He talked about the “chaos” in front of him, complained about how many screens and tipped shots he had to deal with and questioned management’s roster decisions. Sadly but unsurprisingly, his disappointment about the season had to do with everyone except himself. Hellebuyck’s complete and utter lack of accountability, introspection and self-awareness is astonishing.

He made a comment that proved – yet again – that Hellebuyck at times can be completely unattached to reality. He had the audacity to say his game “wasn’t different before or after” the Olympics. Huh? He lost a bunch of games when he returned from Milan, when Jets fans hoped he might bring some Olympic magic to the Jets crease. Didn’t happen.

Mike Sudoma/Free Press
Winnipeg Jets goalie Connor Hellebuyck speaks to media at Canada Life Centre Friday afternoon
March 6, 2026
Mike Sudoma/Free Press Winnipeg Jets goalie Connor Hellebuyck speaks to media at Canada Life Centre Friday afternoon March 6, 2026

We’re not idiots Connor. You did not play as well after the Olympics as you did during. Not even close. Please don’t insult our intelligence.

This is not the first time Hellebuyck disrespected Jets fans by making comments in an end-of-season interview that were demonstrably false.

In 2024 the Jets lost in five games to Colorado. Hellebuyck set an all-time NHL record for allowing the most goals in a five-game series. Yet he had the nerve to tell the media that he had just played “the best hockey of my career.” That was wildly untrue.

During his interview last week Hellebuyck talked about goaltending analytics being wrong, implying he had actually played much better than his statistics suggested.

This also makes no sense. If he really is a student of analytics he has to know that his record after the Olympics was not good and that overall, his playoff performances are light years away from his award-winning regular season performances.

Hellebuyck deserves a lot of credit for being great in the regular season and for his off-ice interests in children’s mental health. But he deserves no credit for his incredibly inconsistent and frustrating play when games really matter: the playoffs.

With Hellebuyck between the pipes, the Jets have made it out of the second round exactly once. For a netminder who is supposed to be the best goalie in the world, that is entirely unacceptable.

Can you name one post-season series where the Jets were outplayed but came out victorious because of Hellebuyck’s play?
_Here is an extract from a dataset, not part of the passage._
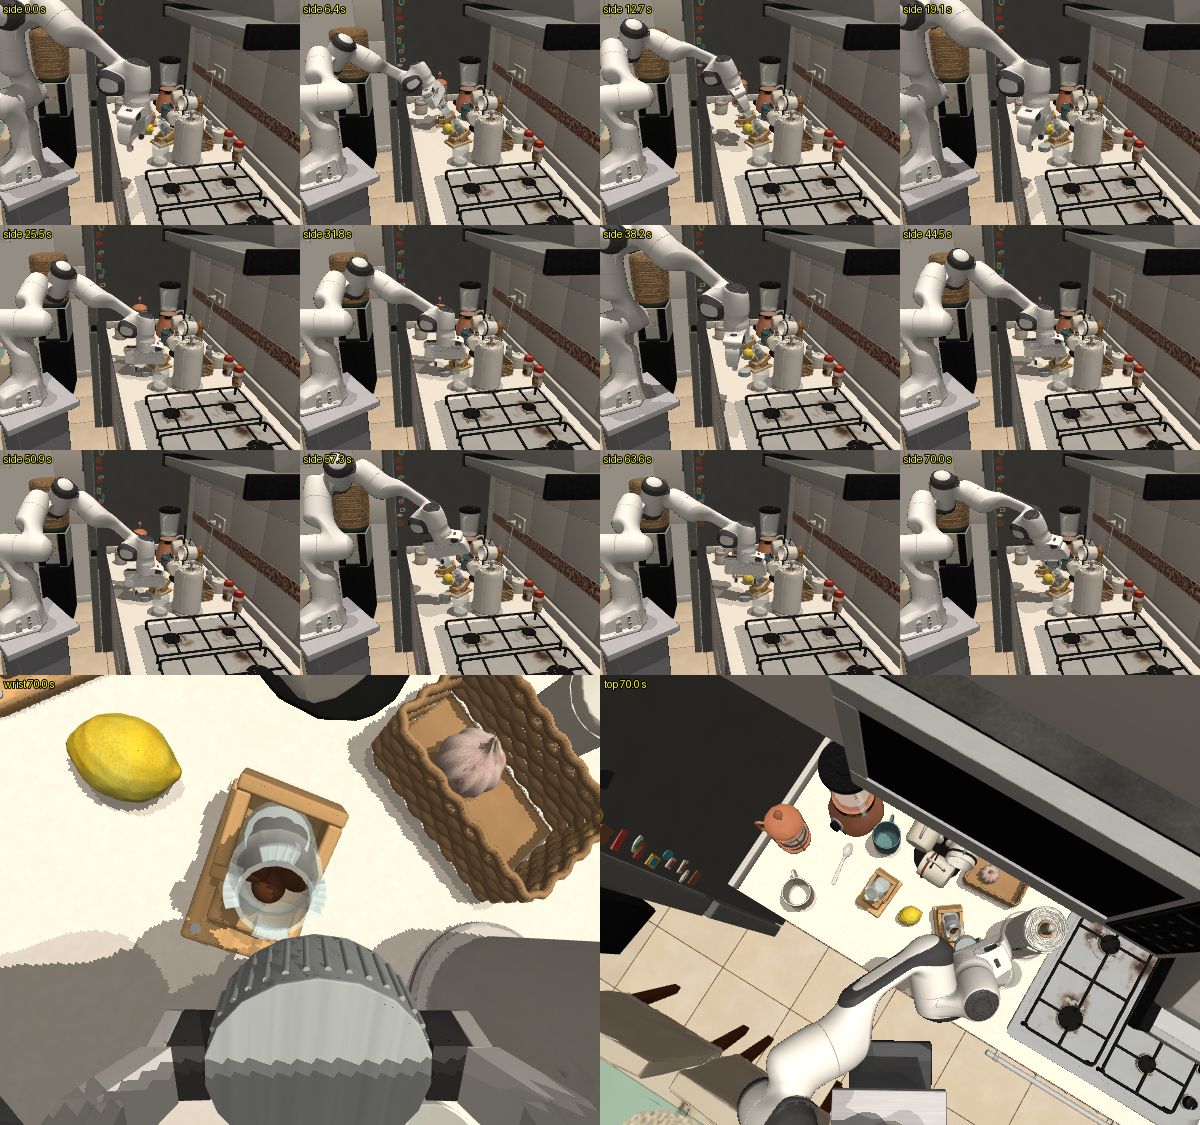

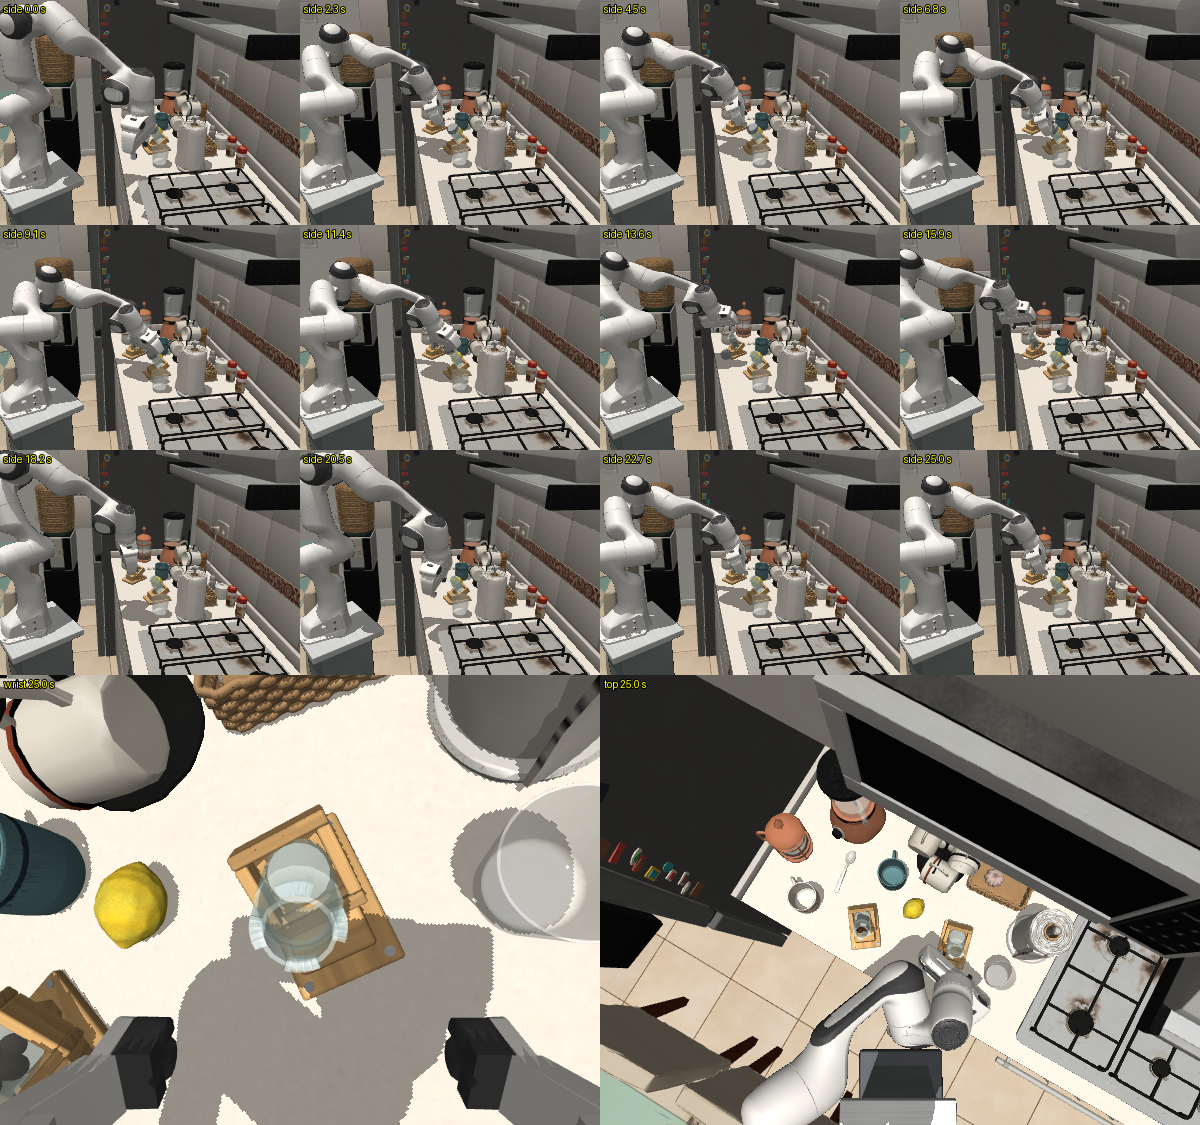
You can’t, for one simple reason: it has never happened.

If Hellebuyck asks for a trade, the good news for the Jets is that coming off his spectacular play in the Olympics, he is peak trade bait material. If the Jets tried trading him after his horrific playoffs last year, where he was yanked in all three games in St. Louis, the return package would have been significantly less than what the Jets can get for him now.

There is talk that he wants to be traded to Florida, where he’ll be reunited with Paul Maurice, be teammates with Olympic buddy and dirtiest player in hockey Keith Tkachuk, live in a warmer climate, pay less taxes and be back in his excited states of America.

If it’s a Hellebuyck-for-Panther’s-goalie-Sergei-Bobrovsky deal, I would make that trade in a heartbeat. Bobrovsky is a proven playoff winner, having won two Stanley Cups.

Hellebuyck – if we’re being factual, honest, attached to reality and not sugar-coating things like the Winnipeg media so often does when it comes to Hellebuyck’s lousy postseason performance history – is a proven playoff loser.

He would do well to learn some humility, like Jonathan Toews and Adam Lowry showed in their interviews.

Thanks, Connor, for the regular season memories. No thanks for the post-season nightmares.